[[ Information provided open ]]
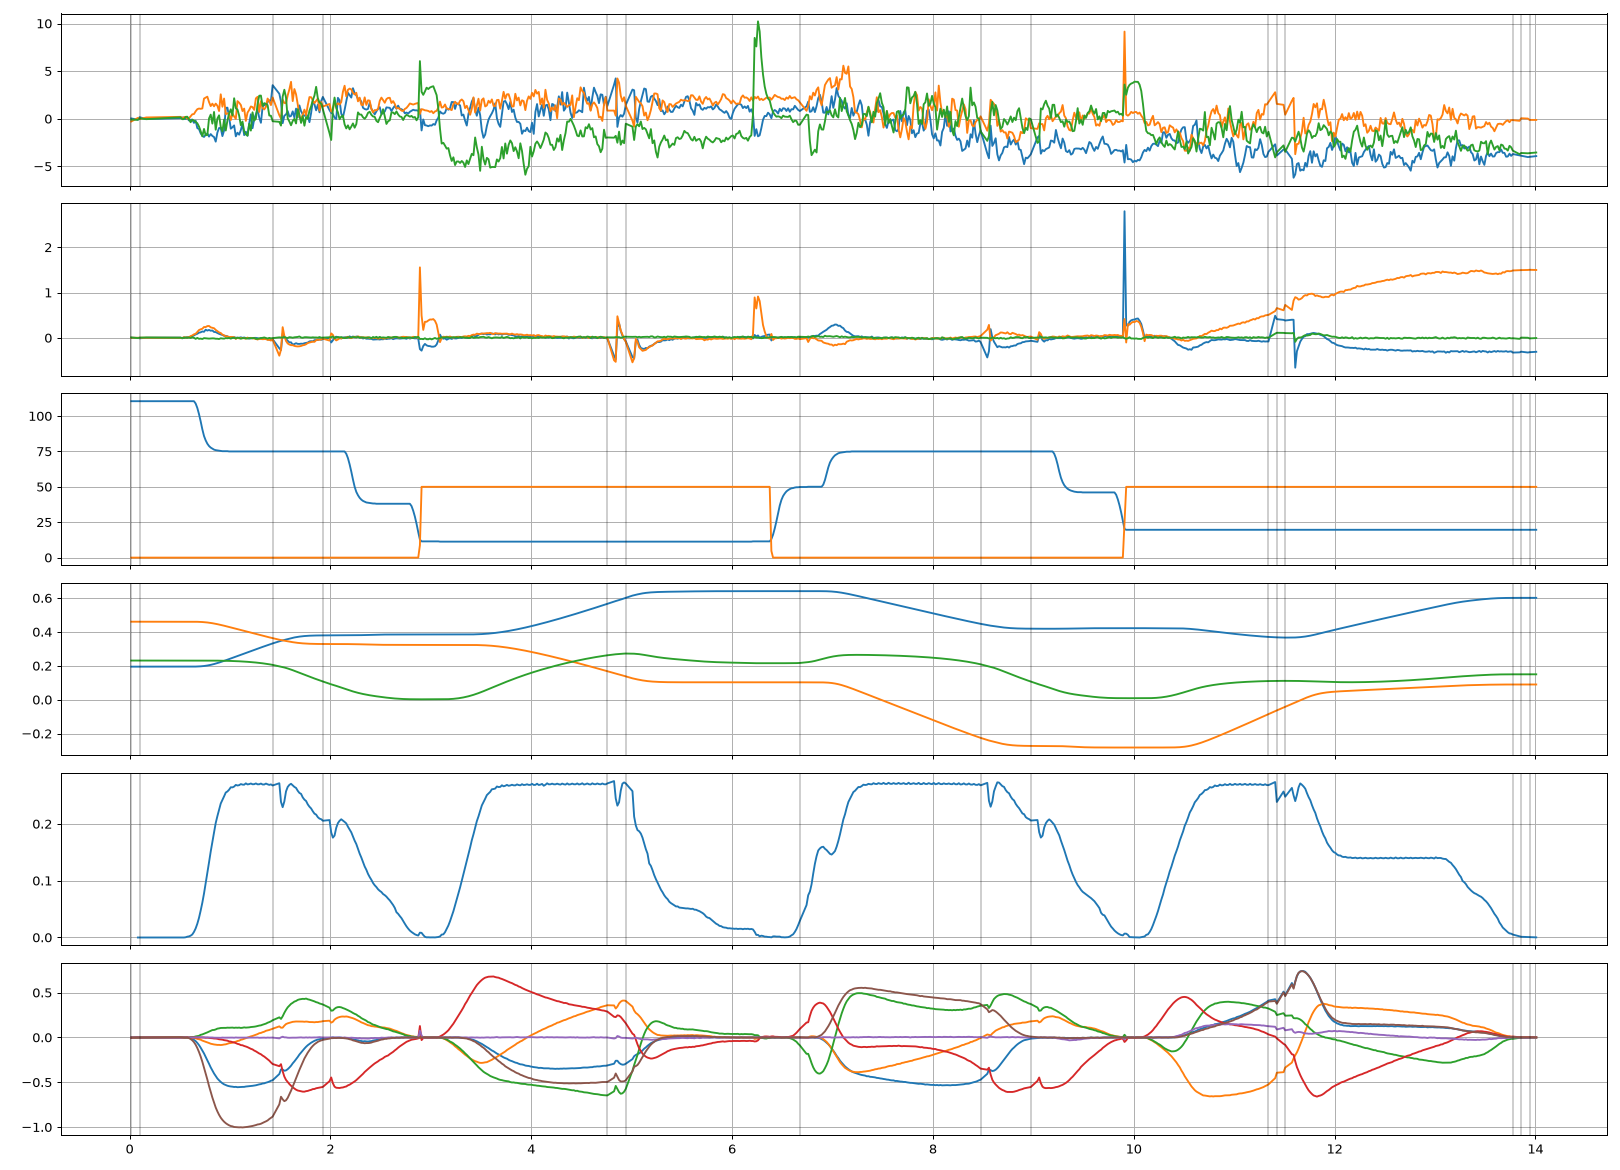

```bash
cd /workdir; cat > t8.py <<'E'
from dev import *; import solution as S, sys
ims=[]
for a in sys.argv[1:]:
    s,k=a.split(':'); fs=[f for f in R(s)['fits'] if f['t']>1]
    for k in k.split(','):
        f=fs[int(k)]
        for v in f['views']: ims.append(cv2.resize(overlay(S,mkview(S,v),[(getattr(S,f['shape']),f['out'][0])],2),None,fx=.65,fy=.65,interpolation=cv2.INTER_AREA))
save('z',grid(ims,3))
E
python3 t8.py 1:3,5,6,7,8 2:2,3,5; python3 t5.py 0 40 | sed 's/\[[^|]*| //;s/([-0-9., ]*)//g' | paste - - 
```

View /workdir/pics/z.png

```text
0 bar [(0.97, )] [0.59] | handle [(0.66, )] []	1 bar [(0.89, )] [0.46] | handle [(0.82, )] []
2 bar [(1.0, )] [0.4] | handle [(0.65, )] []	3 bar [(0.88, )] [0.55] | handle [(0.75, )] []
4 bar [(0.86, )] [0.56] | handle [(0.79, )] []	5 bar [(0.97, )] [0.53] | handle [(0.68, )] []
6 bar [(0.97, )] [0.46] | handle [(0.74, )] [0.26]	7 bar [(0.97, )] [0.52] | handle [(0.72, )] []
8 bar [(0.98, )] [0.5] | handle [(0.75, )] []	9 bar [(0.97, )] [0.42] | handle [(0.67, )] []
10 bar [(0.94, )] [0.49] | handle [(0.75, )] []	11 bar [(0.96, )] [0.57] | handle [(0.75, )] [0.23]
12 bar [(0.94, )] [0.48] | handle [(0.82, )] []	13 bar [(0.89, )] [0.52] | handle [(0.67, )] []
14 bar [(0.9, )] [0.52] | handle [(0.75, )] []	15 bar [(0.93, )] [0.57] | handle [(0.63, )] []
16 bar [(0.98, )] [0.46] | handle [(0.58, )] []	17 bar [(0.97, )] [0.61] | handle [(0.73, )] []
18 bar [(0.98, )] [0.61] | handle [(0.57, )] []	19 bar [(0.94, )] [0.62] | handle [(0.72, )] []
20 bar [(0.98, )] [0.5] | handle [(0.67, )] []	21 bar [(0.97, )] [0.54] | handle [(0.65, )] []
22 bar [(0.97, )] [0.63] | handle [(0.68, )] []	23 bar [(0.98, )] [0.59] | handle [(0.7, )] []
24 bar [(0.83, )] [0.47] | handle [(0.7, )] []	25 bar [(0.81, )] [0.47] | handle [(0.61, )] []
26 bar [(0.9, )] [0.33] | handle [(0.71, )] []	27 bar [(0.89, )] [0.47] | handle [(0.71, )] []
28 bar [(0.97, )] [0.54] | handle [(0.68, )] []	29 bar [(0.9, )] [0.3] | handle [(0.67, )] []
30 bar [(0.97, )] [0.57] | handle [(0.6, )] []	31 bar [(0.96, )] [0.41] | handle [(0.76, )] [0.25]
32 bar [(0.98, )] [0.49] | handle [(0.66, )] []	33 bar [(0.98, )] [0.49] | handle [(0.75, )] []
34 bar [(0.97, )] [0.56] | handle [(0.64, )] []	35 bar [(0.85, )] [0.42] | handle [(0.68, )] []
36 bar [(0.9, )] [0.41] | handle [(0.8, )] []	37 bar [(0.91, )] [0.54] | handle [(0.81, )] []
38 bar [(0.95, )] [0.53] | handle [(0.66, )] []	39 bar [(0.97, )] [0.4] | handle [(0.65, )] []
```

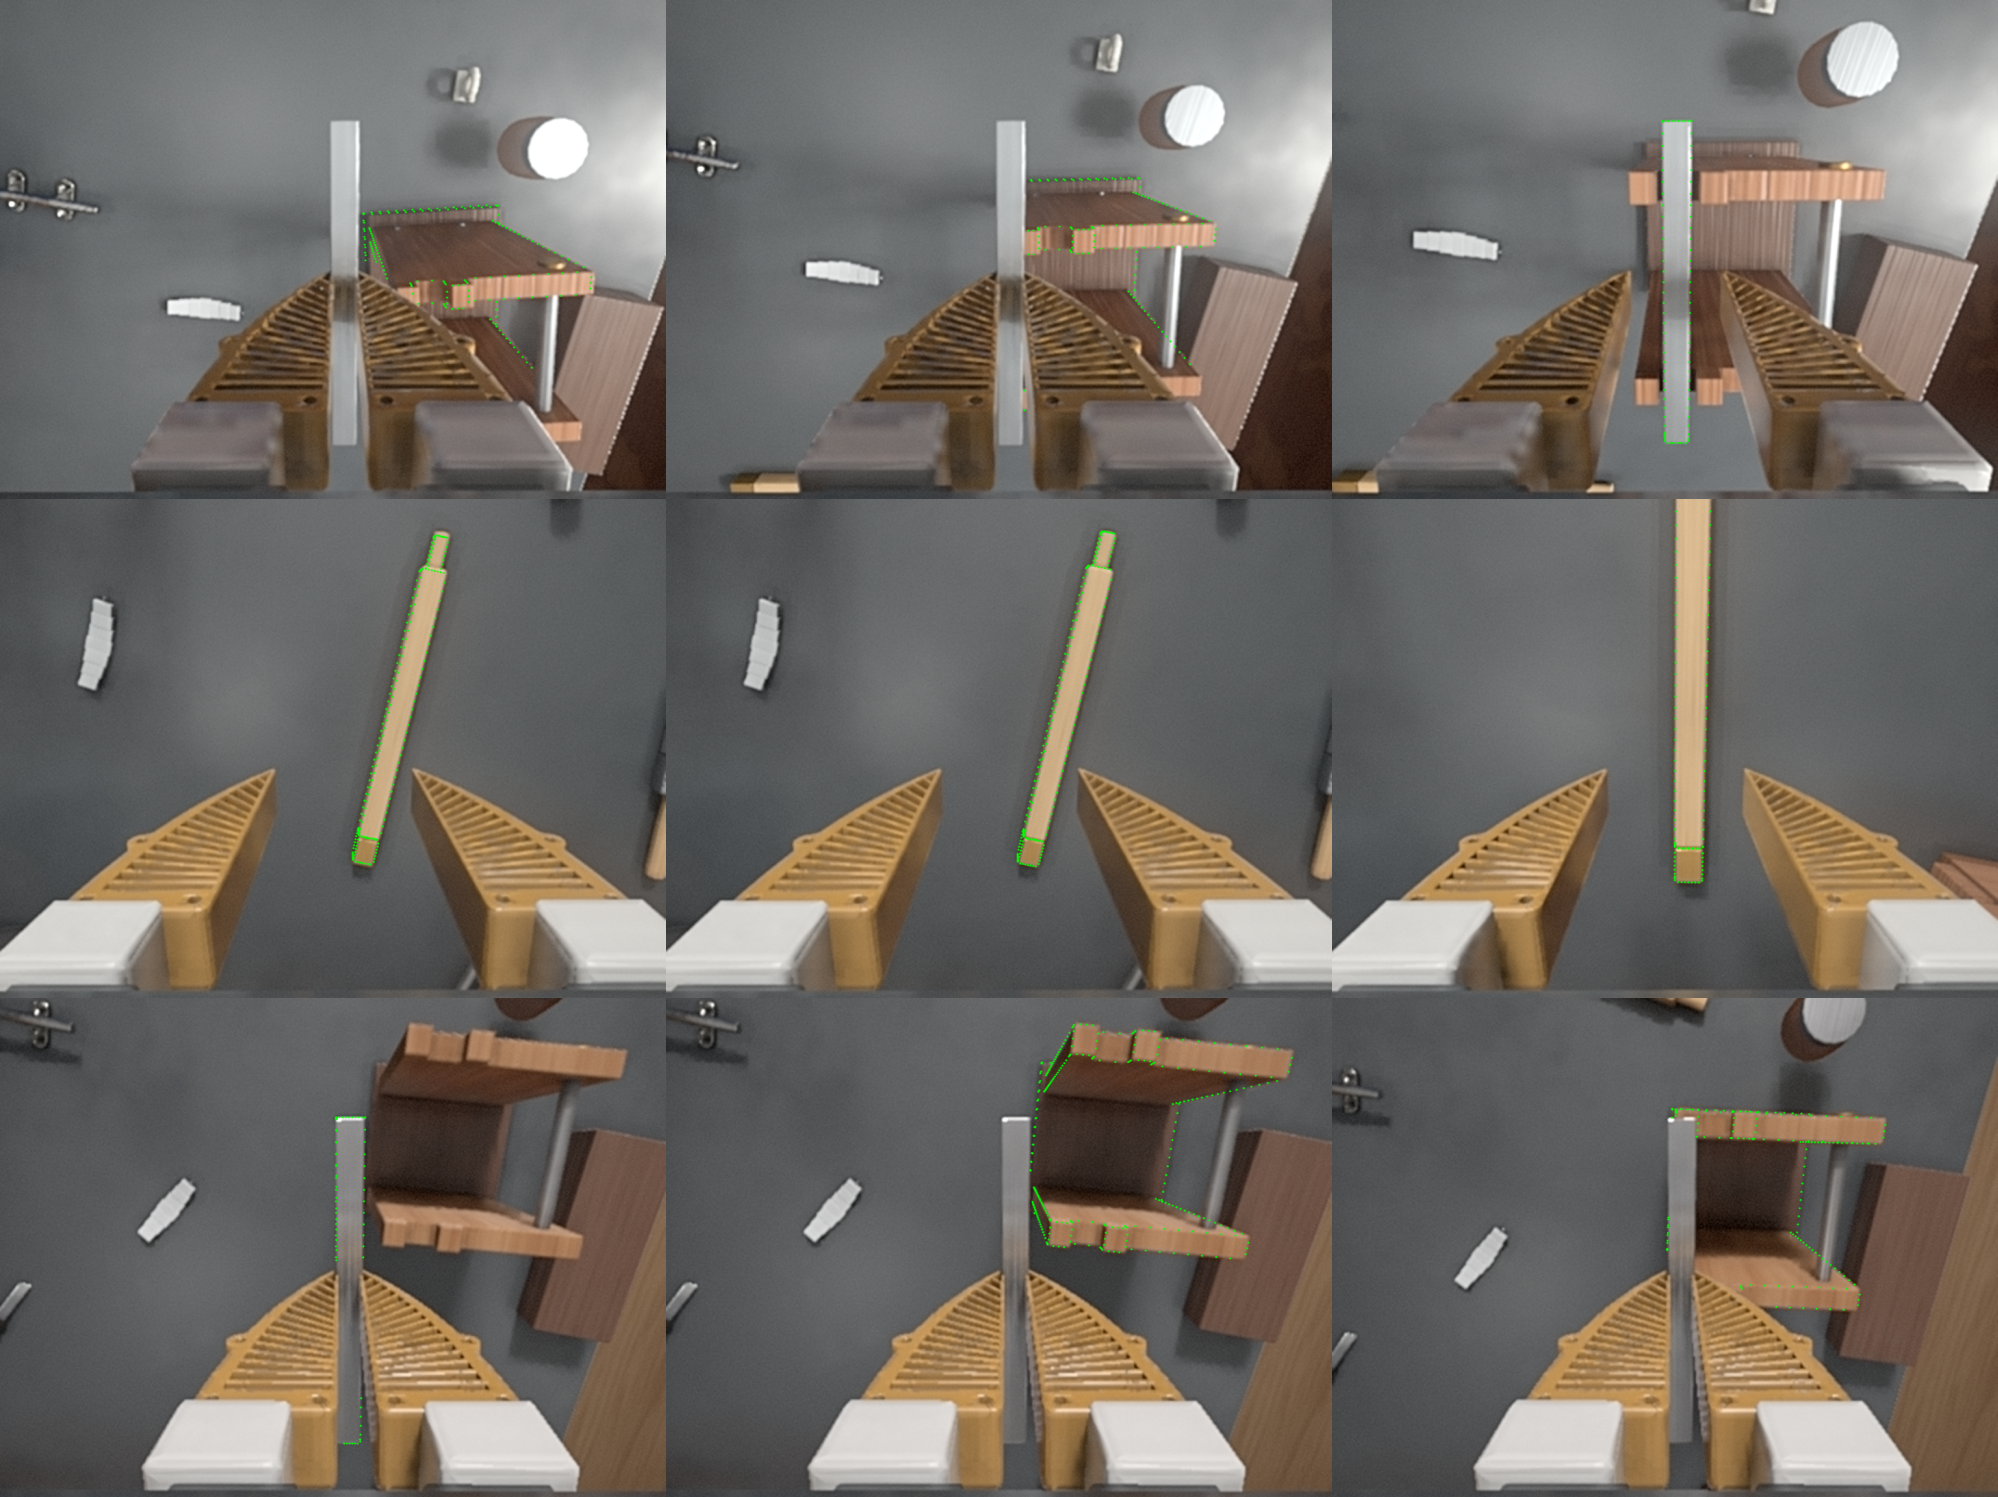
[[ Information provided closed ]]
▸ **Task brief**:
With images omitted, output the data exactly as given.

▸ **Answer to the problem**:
```bash
cd /workdir; cat > t8.py <<'E'
from dev import *; import solution as S, sys
ims=[]
for a in sys.argv[1:]:
    s,k=a.split(':'); fs=[f for f in R(s)['fits'] if f['t']>1]
    for k in k.split(','):
        f=fs[int(k)]
        for v in f['views']: ims.append(cv2.resize(overlay(S,mkview(S,v),[(getattr(S,f['shape']),f['out'][0])],2),None,fx=.65,fy=.65,interpolation=cv2.INTER_AREA))
save('z',grid(ims,3))
E
python3 t8.py 1:3,5,6,7,8 2:2,3,5; python3 t5.py 0 40 | sed 's/\[[^|]*| //;s/([-0-9., ]*)//g' | paste - - 
```

View /workdir/pics/z.png

```text
0 bar [(0.97, )] [0.59] | handle [(0.66, )] []	1 bar [(0.89, )] [0.46] | handle [(0.82, )] []
2 bar [(1.0, )] [0.4] | handle [(0.65, )] []	3 bar [(0.88, )] [0.55] | handle [(0.75, )] []
4 bar [(0.86, )] [0.56] | handle [(0.79, )] []	5 bar [(0.97, )] [0.53] | handle [(0.68, )] []
6 bar [(0.97, )] [0.46] | handle [(0.74, )] [0.26]	7 bar [(0.97, )] [0.52] | handle [(0.72, )] []
8 bar [(0.98, )] [0.5] | handle [(0.75, )] []	9 bar [(0.97, )] [0.42] | handle [(0.67, )] []
10 bar [(0.94, )] [0.49] | handle [(0.75, )] []	11 bar [(0.96, )] [0.57] | handle [(0.75, )] [0.23]
12 bar [(0.94, )] [0.48] | handle [(0.82, )] []	13 bar [(0.89, )] [0.52] | handle [(0.67, )] []
14 bar [(0.9, )] [0.52] | handle [(0.75, )] []	15 bar [(0.93, )] [0.57] | handle [(0.63, )] []
16 bar [(0.98, )] [0.46] | handle [(0.58, )] []	17 bar [(0.97, )] [0.61] | handle [(0.73, )] []
18 bar [(0.98, )] [0.61] | handle [(0.57, )] []	19 bar [(0.94, )] [0.62] | handle [(0.72, )] []
20 bar [(0.98, )] [0.5] | handle [(0.67, )] []	21 bar [(0.97, )] [0.54] | handle [(0.65, )] []
22 bar [(0.97, )] [0.63] | handle [(0.68, )] []	23 bar [(0.98, )] [0.59] | handle [(0.7, )] []
24 bar [(0.83, )] [0.47] | handle [(0.7, )] []	25 bar [(0.81, )] [0.47] | handle [(0.61, )] []
26 bar [(0.9, )] [0.33] | handle [(0.71, )] []	27 bar [(0.89, )] [0.47] | handle [(0.71, )] []
28 bar [(0.97, )] [0.54] | handle [(0.68, )] []	29 bar [(0.9, )] [0.3] | handle [(0.67, )] []
30 bar [(0.97, )] [0.57] | handle [(0.6, )] []	31 bar [(0.96, )] [0.41] | handle [(0.76, )] [0.25]
32 bar [(0.98, )] [0.49] | handle [(0.66, )] []	33 bar [(0.98, )] [0.49] | handle [(0.75, )] []
34 bar [(0.97, )] [0.56] | handle [(0.64, )] []	35 bar [(0.85, )] [0.42] | handle [(0.68, )] []
36 bar [(0.9, )] [0.41] | handle [(0.8, )] []	37 bar [(0.91, )] [0.54] | handle [(0.81, )] []
38 bar [(0.95, )] [0.53] | handle [(0.66, )] []	39 bar [(0.97, )] [0.4] | handle [(0.65, )] []
```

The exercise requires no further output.